While the city mostly shut down, the thick steel doors of some stores were kept open with the slightest gaps but the lights were off and the shutters were closed. I waved through the gap and bought bread for my grandmother and met my friend at a coffee shop that wasn’t serving anything.
Khaled, a refugee boy in his early teens, who has been selling gum on the streets for years, conducted business discreetly but as usual, hiding the boxes of gum behind a tree, only holding a couple of packs at a time. He sells each pack for two shekels (about fifty cents) from sunup until sundown.
Some people have learned to sleep through the shootings and the raids but many children, like my eight-year old cousin Zeina, are too troubled to sleep. People monitor the movement of the soldiers on Facebook for photos, news and locations of the raids. But when the shooting reaches your neighborhood, there’s no chance of sleep.

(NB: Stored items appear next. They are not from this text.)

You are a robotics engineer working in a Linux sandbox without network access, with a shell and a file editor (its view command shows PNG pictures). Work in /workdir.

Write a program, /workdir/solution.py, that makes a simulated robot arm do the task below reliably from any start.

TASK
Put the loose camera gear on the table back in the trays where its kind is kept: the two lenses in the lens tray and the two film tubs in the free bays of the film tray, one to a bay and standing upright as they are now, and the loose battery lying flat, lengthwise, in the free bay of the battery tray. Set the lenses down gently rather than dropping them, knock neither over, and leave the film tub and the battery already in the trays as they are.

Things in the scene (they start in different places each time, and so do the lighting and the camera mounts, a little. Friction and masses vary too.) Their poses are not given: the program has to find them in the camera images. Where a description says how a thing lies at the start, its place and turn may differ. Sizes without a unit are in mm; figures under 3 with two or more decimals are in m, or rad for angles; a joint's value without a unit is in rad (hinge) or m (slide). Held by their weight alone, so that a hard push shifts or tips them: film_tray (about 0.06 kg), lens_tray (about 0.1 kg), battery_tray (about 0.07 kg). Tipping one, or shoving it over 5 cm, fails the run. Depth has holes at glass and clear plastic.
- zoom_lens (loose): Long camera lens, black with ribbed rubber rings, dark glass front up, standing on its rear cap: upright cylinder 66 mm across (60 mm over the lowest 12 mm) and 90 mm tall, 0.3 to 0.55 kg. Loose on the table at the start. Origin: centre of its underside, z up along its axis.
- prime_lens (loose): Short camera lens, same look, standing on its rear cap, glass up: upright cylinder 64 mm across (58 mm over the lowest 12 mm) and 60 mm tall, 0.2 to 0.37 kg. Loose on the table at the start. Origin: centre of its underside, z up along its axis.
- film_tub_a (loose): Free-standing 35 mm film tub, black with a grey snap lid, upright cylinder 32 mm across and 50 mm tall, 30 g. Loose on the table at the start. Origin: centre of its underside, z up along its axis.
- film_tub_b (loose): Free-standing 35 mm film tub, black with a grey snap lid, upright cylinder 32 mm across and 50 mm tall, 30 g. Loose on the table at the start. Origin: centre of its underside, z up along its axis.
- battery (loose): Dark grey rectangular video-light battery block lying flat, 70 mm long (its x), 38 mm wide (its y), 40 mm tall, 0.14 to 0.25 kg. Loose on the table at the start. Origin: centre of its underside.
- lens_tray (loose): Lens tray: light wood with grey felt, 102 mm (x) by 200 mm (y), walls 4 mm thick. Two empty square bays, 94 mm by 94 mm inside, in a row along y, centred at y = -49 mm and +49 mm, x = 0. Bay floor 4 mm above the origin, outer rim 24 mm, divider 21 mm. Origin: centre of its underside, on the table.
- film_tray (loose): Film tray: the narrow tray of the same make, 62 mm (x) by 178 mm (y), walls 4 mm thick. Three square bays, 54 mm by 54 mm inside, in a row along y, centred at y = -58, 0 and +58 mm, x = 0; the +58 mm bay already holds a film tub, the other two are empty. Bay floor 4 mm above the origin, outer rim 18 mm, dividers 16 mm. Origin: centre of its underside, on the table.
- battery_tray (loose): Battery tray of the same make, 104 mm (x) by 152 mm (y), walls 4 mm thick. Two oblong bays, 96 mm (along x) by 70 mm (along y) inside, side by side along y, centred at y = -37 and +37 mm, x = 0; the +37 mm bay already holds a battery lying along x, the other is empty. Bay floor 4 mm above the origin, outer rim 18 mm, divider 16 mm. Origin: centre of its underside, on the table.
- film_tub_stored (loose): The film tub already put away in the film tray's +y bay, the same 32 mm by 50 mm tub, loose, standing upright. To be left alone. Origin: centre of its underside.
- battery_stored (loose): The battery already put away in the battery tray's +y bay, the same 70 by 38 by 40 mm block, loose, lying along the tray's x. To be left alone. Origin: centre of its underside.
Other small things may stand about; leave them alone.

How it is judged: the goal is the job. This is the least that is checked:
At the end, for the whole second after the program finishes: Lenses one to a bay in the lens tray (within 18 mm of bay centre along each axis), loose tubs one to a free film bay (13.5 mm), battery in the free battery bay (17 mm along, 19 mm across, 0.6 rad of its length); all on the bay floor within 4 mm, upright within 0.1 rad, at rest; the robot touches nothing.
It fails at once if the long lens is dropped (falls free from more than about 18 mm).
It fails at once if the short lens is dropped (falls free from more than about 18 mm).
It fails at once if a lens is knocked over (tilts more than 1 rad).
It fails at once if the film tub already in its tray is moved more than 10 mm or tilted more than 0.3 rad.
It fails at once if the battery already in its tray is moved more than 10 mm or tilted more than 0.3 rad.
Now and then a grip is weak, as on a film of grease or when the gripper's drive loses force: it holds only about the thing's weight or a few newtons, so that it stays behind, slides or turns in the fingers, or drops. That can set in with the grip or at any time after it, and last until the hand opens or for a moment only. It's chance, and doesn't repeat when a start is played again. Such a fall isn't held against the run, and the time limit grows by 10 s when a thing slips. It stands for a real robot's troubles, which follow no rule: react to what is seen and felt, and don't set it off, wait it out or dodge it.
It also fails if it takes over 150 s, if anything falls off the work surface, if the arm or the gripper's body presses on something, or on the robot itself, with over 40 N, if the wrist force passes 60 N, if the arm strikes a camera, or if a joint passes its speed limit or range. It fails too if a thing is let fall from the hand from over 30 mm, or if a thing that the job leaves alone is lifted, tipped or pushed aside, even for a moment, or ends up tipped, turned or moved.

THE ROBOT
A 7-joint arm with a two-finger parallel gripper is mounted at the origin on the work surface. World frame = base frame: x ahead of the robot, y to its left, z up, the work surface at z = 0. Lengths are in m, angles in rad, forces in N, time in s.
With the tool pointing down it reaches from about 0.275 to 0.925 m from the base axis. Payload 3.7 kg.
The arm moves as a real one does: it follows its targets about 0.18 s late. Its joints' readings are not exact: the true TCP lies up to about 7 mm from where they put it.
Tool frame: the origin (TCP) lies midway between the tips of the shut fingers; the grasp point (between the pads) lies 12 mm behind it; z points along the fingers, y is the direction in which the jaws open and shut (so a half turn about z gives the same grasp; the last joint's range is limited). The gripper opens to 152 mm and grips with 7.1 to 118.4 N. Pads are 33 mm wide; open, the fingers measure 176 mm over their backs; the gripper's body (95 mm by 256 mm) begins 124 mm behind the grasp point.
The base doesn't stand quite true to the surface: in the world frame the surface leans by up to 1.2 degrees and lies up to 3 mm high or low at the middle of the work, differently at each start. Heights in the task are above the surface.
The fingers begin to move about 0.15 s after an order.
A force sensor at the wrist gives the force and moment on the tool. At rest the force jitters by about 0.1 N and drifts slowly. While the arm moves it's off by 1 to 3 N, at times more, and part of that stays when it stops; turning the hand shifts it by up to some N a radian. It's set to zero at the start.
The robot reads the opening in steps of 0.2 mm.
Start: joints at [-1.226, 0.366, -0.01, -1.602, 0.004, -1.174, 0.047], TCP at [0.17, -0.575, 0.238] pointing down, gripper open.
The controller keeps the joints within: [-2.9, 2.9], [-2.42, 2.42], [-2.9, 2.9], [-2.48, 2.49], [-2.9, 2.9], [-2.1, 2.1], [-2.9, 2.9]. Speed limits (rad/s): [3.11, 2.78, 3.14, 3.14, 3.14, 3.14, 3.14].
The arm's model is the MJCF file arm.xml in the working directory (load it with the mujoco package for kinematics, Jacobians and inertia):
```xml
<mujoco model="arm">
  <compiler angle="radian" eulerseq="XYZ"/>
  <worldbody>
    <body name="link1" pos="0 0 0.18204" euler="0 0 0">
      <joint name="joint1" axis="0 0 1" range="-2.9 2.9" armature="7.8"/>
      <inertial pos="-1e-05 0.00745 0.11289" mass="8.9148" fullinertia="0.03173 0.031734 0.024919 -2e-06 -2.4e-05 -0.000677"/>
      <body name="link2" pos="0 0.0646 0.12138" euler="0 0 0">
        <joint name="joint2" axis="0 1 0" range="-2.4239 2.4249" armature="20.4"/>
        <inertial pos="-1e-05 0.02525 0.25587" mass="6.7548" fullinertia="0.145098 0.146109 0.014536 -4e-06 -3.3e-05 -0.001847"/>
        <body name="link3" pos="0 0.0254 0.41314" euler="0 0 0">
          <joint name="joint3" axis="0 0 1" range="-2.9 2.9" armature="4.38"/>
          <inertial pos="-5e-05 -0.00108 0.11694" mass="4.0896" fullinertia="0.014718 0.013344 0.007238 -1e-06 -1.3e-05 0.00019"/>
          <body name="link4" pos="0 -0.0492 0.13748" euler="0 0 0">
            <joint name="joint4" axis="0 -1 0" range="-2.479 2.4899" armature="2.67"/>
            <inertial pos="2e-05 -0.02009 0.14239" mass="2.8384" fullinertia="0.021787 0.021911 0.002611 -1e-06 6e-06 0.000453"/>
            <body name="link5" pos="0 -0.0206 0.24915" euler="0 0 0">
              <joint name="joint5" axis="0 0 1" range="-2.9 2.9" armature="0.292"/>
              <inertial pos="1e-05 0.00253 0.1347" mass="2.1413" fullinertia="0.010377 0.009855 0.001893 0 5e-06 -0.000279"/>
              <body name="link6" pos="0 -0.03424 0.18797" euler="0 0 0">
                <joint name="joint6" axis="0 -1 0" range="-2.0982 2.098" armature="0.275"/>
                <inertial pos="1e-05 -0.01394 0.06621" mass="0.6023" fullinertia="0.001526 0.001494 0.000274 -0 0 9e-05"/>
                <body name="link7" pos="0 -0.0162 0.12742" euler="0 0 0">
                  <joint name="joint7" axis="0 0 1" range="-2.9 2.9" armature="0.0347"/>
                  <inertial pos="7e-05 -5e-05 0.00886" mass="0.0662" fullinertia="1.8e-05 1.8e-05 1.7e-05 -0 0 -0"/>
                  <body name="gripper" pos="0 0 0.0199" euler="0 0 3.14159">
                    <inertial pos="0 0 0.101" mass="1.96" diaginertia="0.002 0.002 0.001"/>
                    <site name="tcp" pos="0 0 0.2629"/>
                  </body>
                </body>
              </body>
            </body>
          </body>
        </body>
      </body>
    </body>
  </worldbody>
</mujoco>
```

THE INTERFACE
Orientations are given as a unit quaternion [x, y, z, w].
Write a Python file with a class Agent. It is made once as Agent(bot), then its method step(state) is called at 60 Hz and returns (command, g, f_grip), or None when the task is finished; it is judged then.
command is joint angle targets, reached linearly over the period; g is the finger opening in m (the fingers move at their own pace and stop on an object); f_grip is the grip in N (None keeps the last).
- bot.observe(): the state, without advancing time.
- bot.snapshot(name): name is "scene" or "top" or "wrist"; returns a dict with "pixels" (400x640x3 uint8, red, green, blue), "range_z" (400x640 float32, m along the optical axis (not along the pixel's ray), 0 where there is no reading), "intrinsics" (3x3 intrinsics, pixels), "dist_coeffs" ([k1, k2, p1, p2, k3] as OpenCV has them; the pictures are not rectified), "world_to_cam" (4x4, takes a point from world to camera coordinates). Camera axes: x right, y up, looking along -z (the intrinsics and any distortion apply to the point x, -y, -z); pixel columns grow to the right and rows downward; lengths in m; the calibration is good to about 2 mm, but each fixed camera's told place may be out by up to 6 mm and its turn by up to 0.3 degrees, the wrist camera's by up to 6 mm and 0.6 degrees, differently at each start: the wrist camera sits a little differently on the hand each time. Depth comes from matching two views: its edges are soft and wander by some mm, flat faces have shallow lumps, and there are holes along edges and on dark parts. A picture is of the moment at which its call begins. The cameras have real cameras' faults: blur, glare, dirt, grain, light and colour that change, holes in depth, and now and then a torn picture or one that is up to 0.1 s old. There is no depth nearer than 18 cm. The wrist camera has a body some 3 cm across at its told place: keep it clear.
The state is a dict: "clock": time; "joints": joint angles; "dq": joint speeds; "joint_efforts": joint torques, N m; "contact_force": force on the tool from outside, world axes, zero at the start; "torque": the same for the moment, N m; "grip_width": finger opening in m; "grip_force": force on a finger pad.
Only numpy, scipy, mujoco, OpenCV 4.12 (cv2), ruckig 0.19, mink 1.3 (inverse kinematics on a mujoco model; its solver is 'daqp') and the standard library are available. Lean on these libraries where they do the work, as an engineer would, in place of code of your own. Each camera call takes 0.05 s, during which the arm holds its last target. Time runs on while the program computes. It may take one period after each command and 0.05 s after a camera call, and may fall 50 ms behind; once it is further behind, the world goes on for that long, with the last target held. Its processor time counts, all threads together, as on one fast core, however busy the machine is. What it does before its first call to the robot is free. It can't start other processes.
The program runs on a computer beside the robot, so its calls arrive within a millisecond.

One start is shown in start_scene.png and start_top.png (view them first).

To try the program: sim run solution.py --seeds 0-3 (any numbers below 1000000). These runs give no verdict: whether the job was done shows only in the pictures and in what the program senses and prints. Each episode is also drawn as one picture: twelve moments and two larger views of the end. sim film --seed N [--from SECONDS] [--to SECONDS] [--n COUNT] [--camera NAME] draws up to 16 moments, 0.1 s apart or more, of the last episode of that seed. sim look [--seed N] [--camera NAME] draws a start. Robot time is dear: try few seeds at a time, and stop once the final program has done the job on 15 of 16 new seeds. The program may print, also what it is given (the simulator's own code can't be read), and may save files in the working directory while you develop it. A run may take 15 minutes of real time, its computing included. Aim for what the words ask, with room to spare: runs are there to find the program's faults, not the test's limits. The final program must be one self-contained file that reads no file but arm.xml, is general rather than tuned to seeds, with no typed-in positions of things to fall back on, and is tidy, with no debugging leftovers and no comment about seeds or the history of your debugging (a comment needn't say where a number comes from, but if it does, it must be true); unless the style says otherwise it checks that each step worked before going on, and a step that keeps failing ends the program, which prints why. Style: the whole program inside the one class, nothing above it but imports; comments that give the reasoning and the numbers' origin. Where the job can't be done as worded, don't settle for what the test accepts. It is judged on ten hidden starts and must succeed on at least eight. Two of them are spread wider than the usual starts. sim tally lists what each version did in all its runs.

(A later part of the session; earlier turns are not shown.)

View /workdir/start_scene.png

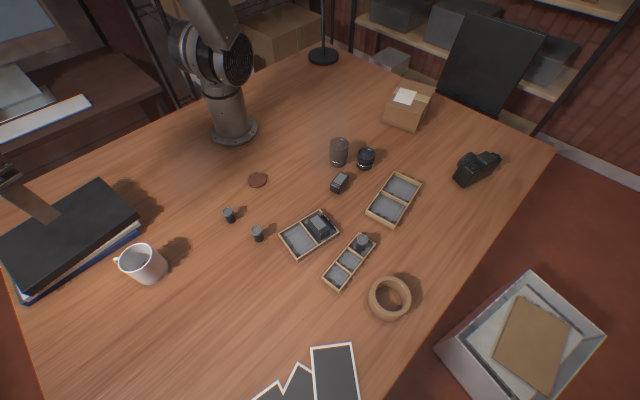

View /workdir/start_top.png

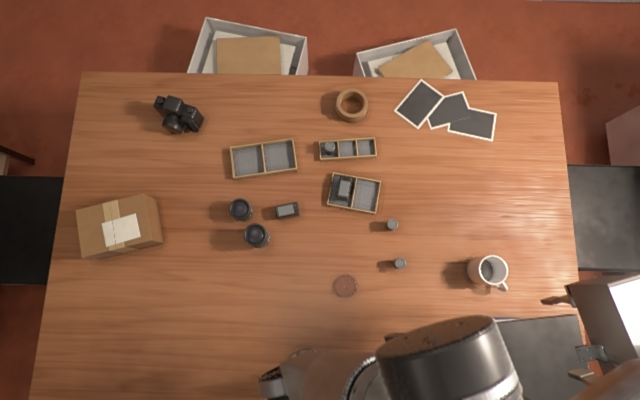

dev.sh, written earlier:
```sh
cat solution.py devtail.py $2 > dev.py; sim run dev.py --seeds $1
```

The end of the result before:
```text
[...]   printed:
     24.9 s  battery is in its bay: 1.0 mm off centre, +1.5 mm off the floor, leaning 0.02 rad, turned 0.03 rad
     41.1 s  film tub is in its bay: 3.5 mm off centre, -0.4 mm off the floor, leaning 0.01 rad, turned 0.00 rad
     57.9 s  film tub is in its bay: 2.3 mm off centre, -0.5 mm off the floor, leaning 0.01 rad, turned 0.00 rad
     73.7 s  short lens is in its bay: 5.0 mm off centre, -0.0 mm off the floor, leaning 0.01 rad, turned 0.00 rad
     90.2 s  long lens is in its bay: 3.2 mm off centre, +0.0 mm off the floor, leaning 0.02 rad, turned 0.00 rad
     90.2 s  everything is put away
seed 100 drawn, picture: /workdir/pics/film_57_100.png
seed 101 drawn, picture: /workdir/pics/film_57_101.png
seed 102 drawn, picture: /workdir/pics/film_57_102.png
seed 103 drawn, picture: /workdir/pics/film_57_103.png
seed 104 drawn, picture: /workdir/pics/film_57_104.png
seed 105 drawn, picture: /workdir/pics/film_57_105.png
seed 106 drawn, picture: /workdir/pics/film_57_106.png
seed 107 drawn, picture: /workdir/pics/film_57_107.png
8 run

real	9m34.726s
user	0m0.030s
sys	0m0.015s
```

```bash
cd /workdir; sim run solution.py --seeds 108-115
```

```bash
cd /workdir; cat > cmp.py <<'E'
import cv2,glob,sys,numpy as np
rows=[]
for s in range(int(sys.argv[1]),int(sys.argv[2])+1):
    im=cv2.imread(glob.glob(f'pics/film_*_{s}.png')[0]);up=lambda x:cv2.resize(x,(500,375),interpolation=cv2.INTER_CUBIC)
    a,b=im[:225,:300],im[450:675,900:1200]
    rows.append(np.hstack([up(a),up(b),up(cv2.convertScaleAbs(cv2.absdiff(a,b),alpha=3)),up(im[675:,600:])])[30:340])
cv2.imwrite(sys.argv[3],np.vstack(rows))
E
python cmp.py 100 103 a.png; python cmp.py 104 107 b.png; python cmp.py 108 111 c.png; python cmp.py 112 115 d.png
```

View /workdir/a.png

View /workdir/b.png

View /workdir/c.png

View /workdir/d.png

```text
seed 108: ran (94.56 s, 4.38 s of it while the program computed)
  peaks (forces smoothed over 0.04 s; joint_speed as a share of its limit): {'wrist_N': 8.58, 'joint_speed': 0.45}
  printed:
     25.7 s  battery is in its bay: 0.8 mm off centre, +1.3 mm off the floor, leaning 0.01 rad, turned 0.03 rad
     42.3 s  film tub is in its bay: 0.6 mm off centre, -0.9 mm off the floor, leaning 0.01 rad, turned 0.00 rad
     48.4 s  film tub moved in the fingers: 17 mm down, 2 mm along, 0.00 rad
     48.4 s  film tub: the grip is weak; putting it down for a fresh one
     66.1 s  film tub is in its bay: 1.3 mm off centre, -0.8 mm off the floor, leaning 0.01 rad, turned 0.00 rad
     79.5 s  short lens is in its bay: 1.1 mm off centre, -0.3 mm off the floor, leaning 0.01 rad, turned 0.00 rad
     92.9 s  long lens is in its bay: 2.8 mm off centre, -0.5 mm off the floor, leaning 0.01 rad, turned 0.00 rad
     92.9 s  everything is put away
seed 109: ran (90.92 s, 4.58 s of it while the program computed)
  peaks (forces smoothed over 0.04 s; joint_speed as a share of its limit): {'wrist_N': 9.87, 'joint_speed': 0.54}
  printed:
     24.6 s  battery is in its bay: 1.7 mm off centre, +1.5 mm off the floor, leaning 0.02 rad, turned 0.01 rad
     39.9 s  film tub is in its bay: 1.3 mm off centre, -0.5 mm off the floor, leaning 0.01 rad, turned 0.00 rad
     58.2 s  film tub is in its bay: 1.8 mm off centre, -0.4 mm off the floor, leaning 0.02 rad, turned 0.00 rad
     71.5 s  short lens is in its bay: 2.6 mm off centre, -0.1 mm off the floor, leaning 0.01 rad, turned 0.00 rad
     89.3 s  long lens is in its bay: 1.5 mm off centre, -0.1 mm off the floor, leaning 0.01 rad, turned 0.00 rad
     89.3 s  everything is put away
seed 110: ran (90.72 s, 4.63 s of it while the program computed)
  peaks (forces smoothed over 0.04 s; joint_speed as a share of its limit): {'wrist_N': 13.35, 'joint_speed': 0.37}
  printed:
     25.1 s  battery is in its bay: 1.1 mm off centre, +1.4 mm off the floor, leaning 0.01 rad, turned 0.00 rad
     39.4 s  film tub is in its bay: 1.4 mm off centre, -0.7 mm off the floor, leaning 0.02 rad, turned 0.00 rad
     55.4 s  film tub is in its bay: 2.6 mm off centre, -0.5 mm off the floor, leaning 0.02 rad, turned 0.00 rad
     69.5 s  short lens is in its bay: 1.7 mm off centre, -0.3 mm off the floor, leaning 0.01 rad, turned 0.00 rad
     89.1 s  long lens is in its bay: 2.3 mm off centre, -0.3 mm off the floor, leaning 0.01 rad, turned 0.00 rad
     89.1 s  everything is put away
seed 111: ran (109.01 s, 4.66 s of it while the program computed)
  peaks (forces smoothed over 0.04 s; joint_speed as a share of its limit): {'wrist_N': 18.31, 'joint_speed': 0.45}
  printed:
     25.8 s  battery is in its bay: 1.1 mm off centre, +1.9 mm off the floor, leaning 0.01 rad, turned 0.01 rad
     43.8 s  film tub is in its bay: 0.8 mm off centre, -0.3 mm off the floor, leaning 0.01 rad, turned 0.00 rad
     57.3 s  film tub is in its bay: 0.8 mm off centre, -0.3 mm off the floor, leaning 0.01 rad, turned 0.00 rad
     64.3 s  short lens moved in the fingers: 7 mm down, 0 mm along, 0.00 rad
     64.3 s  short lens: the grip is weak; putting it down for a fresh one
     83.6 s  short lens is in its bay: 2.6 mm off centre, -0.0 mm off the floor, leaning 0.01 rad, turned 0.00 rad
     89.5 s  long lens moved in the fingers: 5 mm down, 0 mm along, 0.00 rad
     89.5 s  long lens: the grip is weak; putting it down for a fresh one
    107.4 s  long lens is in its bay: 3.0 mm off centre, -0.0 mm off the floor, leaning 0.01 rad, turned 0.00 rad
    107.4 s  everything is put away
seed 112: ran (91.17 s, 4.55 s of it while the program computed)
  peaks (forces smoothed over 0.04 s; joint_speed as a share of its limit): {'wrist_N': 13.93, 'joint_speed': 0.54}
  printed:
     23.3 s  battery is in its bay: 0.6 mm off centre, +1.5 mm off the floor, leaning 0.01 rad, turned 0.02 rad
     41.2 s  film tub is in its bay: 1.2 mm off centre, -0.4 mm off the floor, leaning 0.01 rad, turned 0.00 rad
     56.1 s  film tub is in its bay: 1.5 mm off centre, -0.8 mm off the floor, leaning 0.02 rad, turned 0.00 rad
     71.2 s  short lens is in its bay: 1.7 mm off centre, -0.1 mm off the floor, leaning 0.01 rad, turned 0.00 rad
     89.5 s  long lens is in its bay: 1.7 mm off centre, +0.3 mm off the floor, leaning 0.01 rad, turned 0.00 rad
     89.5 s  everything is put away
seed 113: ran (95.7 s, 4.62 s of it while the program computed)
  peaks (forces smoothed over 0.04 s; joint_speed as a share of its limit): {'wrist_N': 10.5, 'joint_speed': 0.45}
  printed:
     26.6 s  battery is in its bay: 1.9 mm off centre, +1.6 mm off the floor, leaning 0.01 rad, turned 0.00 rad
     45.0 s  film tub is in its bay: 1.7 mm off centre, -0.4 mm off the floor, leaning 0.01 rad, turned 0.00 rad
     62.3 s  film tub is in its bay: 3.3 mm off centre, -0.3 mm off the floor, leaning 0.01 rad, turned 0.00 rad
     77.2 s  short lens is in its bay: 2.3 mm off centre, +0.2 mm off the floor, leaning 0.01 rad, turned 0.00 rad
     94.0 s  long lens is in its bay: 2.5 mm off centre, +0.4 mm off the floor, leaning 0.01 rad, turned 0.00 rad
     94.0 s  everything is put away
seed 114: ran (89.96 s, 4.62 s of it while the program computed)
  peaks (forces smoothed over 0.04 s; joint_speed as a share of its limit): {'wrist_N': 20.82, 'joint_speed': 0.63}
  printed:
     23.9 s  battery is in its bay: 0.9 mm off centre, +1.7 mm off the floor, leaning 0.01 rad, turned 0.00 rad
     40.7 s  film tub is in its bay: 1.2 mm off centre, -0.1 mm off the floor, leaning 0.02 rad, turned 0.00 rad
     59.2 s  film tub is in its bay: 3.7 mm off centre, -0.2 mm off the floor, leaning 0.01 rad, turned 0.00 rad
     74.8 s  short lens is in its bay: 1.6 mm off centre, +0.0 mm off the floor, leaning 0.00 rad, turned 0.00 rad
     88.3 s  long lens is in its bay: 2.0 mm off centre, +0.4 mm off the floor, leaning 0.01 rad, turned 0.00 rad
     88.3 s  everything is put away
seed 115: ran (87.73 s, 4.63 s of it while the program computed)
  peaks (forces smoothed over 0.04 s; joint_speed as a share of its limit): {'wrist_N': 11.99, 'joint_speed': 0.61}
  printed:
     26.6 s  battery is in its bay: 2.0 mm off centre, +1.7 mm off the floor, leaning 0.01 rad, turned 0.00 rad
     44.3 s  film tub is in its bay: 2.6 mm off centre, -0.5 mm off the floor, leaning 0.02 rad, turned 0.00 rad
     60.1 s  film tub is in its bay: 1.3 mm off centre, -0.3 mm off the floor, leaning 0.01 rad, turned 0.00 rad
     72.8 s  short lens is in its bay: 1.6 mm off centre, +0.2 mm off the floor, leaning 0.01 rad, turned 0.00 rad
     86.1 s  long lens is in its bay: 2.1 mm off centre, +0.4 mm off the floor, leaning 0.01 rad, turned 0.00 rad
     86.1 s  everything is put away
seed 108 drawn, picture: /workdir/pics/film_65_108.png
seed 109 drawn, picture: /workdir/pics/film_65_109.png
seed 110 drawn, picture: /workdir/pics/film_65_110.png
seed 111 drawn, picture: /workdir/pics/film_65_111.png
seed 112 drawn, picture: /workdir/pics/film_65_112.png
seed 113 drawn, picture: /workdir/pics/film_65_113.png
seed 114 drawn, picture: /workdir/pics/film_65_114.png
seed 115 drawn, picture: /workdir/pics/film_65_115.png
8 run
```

I left Ramallah again on a day when the mourning had broken and signs of day-to-day life had resumed among the burnt tires and shattered glass from the raids. Shops were open, people filled the streets and Khaled was there, now, with his box of gum in hand.
As we drove through the streets of Jericho to get to the bridge, a deep sense of sadness settled inside me as I feared what was to come in the next few weeks.
When you live under occupation, home often becomes a place that you don’t recognize and a place you have no control over.
When I got back to DC, friends and co-workers wanted to hear about my trip. But, as the situation deteriorated at home and the strikes on Gaza filled my news feed, the most persistent question people asked was “Don’t people just want peace?”
As I struggled to explain I was reminded of something Martin Luther King Jr. once said: “… there can be no peace without justice.”